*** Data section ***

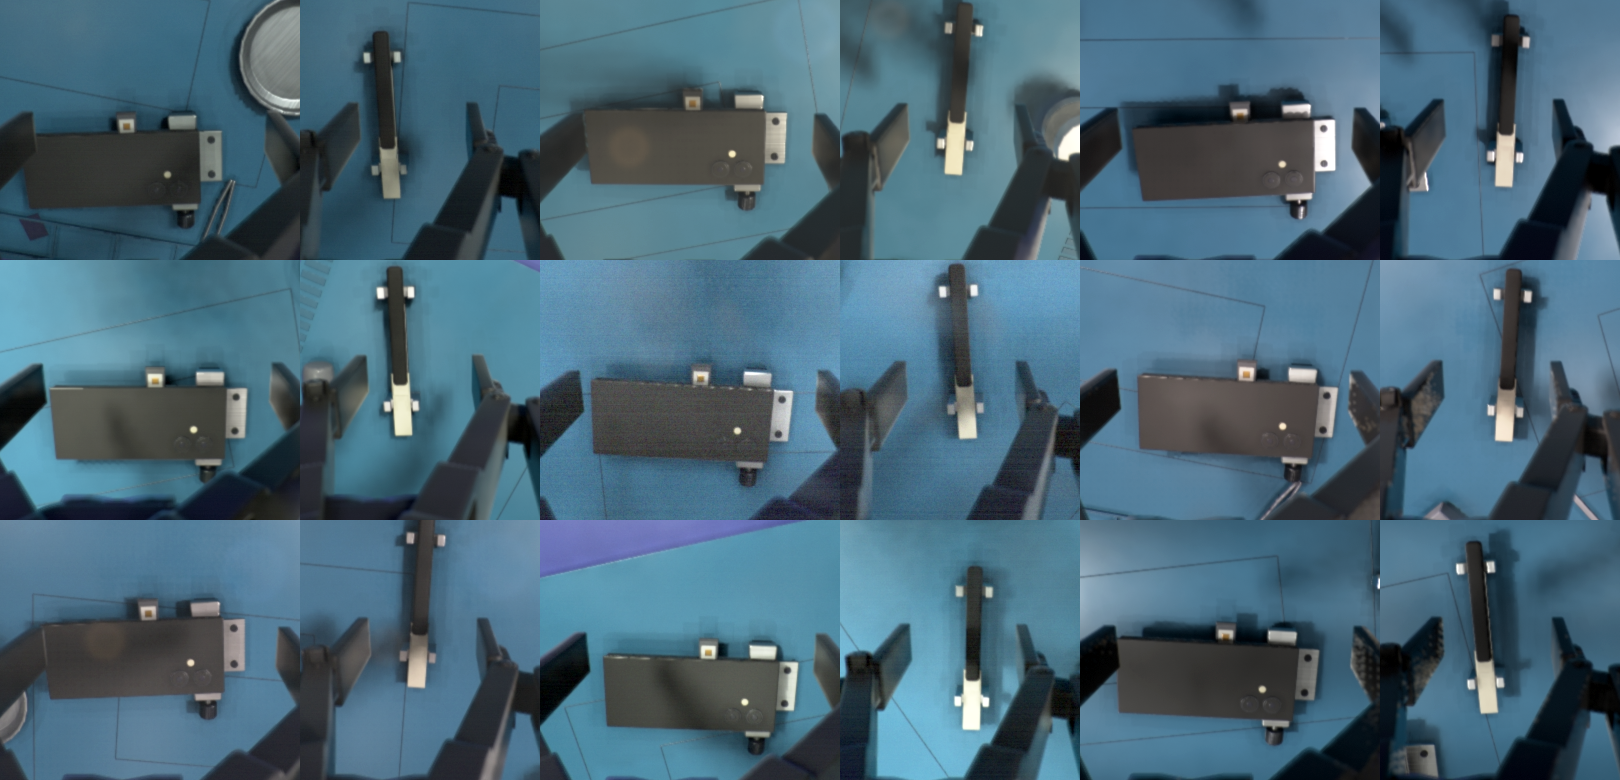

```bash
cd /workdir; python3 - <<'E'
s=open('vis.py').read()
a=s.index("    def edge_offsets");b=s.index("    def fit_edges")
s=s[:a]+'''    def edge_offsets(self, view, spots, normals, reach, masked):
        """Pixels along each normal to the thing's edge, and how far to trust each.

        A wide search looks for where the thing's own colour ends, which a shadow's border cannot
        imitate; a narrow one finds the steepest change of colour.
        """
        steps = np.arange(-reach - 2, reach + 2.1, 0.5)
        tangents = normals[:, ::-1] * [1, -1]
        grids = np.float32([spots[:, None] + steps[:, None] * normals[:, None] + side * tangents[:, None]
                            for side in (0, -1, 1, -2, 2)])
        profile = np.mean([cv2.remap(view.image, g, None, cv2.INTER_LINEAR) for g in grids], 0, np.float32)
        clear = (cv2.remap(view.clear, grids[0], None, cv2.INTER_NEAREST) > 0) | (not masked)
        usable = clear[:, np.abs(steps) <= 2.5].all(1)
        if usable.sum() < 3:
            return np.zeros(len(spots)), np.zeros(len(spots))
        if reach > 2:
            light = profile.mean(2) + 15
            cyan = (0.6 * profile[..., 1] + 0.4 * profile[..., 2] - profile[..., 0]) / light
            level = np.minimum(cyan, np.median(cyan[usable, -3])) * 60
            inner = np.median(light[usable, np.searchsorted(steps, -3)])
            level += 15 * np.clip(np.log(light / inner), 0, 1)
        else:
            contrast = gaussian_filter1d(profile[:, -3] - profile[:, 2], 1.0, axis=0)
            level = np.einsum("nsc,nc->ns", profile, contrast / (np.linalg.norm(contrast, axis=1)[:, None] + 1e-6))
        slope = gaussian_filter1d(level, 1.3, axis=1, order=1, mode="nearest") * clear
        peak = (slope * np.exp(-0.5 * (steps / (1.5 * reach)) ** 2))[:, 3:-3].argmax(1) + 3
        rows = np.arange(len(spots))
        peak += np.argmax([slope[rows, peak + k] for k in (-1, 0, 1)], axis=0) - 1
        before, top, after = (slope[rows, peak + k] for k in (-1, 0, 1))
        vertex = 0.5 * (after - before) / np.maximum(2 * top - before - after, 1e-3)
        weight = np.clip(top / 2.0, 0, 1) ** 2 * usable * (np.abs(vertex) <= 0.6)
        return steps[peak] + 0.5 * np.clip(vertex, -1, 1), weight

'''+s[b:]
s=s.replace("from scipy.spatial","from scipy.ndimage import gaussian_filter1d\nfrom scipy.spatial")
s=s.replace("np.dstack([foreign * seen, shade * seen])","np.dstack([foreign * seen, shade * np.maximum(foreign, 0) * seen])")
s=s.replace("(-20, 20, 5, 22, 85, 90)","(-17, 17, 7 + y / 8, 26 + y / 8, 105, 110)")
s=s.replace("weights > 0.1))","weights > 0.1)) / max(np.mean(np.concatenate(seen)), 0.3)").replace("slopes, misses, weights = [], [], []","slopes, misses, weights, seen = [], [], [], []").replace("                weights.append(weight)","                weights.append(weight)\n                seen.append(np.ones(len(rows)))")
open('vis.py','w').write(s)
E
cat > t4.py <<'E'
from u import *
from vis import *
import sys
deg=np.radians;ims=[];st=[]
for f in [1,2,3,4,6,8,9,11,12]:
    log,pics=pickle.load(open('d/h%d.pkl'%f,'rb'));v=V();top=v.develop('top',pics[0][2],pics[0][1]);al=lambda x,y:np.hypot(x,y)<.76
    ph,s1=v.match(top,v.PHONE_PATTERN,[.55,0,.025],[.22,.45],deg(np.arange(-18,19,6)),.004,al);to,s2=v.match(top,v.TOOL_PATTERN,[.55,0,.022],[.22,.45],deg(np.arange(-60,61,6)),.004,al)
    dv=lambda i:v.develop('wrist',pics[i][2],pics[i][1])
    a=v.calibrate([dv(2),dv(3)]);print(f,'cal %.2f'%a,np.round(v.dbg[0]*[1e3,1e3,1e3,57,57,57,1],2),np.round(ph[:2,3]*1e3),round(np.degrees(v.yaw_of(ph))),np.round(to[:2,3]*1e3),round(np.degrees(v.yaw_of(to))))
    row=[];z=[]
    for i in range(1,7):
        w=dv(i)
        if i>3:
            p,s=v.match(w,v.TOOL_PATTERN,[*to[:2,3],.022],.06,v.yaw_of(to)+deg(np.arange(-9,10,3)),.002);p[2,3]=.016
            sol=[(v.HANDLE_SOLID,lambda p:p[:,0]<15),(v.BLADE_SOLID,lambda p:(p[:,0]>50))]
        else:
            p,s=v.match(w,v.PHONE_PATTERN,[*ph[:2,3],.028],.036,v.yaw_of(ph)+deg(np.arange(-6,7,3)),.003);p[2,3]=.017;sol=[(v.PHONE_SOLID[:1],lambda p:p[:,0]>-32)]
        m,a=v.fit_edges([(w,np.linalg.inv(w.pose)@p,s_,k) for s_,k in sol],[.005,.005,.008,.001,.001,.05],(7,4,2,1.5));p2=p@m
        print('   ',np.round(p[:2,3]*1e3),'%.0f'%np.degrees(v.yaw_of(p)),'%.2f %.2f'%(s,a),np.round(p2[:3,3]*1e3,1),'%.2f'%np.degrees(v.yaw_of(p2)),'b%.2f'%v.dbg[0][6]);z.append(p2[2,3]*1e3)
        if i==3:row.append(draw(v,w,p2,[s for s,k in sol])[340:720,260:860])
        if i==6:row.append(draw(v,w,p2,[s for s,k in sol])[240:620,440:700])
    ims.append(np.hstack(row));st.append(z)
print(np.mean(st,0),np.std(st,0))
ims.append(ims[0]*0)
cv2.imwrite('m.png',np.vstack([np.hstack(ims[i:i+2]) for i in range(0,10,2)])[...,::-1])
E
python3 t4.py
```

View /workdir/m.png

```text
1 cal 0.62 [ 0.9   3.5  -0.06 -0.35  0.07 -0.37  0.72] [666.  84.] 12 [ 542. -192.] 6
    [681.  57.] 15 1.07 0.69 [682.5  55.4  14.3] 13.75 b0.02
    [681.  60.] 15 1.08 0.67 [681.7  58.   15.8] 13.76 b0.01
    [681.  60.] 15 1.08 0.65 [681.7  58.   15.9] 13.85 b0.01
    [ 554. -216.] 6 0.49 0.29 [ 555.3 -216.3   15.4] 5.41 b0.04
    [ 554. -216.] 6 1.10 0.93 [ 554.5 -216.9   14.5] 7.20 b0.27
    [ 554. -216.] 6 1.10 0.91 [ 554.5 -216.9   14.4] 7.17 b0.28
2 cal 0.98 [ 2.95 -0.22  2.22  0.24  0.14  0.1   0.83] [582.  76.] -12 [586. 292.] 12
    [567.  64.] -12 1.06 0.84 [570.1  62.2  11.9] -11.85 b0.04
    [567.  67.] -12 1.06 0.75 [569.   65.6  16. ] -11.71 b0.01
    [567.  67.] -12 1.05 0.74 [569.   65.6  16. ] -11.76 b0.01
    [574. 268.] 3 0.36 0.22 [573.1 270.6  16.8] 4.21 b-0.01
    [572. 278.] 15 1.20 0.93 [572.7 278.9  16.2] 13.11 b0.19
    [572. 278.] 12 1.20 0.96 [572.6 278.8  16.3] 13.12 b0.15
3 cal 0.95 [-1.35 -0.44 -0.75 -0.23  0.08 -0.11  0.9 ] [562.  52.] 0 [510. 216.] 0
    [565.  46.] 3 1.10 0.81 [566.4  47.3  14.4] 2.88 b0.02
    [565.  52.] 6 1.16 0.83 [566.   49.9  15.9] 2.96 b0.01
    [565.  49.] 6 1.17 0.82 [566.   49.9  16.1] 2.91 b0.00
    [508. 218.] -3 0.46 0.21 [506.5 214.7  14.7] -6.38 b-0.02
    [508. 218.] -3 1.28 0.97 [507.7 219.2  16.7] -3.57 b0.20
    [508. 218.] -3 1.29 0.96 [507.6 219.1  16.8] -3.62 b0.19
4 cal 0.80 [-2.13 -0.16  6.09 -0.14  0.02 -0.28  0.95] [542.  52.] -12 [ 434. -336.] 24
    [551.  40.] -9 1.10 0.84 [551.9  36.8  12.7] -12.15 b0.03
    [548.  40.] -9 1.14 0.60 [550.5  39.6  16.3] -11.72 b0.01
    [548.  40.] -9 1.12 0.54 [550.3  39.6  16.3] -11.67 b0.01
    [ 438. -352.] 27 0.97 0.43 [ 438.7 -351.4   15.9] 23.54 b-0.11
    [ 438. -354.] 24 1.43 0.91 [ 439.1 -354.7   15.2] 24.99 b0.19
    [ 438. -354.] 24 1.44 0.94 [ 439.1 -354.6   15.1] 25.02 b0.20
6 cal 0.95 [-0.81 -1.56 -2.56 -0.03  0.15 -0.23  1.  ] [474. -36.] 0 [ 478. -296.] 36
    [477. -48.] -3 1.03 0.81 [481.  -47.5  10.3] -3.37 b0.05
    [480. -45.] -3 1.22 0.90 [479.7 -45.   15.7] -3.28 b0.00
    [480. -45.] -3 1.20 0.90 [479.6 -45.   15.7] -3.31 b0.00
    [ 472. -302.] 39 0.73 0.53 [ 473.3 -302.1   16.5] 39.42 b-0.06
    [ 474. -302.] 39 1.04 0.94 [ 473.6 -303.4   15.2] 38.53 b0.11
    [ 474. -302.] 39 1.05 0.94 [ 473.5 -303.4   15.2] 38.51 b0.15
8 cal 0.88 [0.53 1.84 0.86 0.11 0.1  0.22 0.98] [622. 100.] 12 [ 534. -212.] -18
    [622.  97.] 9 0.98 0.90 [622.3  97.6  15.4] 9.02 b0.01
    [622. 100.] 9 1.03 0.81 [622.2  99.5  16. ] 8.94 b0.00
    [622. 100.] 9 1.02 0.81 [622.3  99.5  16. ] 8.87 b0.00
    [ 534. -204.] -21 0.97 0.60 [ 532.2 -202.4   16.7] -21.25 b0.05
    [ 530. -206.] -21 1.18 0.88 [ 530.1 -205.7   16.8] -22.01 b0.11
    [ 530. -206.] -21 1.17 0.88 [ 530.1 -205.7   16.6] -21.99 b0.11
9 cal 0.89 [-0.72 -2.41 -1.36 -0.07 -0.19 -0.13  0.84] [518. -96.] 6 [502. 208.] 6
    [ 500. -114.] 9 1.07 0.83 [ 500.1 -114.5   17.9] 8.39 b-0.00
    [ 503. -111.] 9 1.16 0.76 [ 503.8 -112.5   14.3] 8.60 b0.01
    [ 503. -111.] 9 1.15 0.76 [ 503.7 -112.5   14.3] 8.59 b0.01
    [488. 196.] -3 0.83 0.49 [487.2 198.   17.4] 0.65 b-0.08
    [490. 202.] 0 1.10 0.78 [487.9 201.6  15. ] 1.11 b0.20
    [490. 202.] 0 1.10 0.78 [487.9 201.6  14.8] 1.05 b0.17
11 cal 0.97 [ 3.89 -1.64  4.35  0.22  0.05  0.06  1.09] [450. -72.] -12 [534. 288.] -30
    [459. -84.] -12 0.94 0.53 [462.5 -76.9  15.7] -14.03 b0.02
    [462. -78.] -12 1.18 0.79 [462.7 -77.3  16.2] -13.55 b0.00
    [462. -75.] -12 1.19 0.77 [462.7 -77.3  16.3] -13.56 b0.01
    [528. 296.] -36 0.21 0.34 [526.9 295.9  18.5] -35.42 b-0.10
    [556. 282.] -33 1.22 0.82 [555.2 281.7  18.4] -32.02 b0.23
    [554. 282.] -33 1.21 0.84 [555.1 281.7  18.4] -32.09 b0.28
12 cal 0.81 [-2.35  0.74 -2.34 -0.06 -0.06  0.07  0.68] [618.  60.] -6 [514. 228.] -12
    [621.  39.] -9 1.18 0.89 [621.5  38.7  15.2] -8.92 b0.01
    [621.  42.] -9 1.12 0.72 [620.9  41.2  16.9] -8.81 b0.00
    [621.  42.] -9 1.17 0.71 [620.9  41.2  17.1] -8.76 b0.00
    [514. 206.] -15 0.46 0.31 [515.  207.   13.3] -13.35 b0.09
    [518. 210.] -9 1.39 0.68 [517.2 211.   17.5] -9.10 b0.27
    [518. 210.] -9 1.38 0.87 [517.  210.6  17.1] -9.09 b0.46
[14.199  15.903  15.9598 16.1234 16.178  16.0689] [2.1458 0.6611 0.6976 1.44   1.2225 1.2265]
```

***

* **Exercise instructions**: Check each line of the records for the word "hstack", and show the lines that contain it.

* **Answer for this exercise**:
    ims.append(np.hstack(row));st.append(z)
cv2.imwrite('m.png',np.vstack([np.hstack(ims[i:i+2]) for i in range(0,10,2)])[...,::-1])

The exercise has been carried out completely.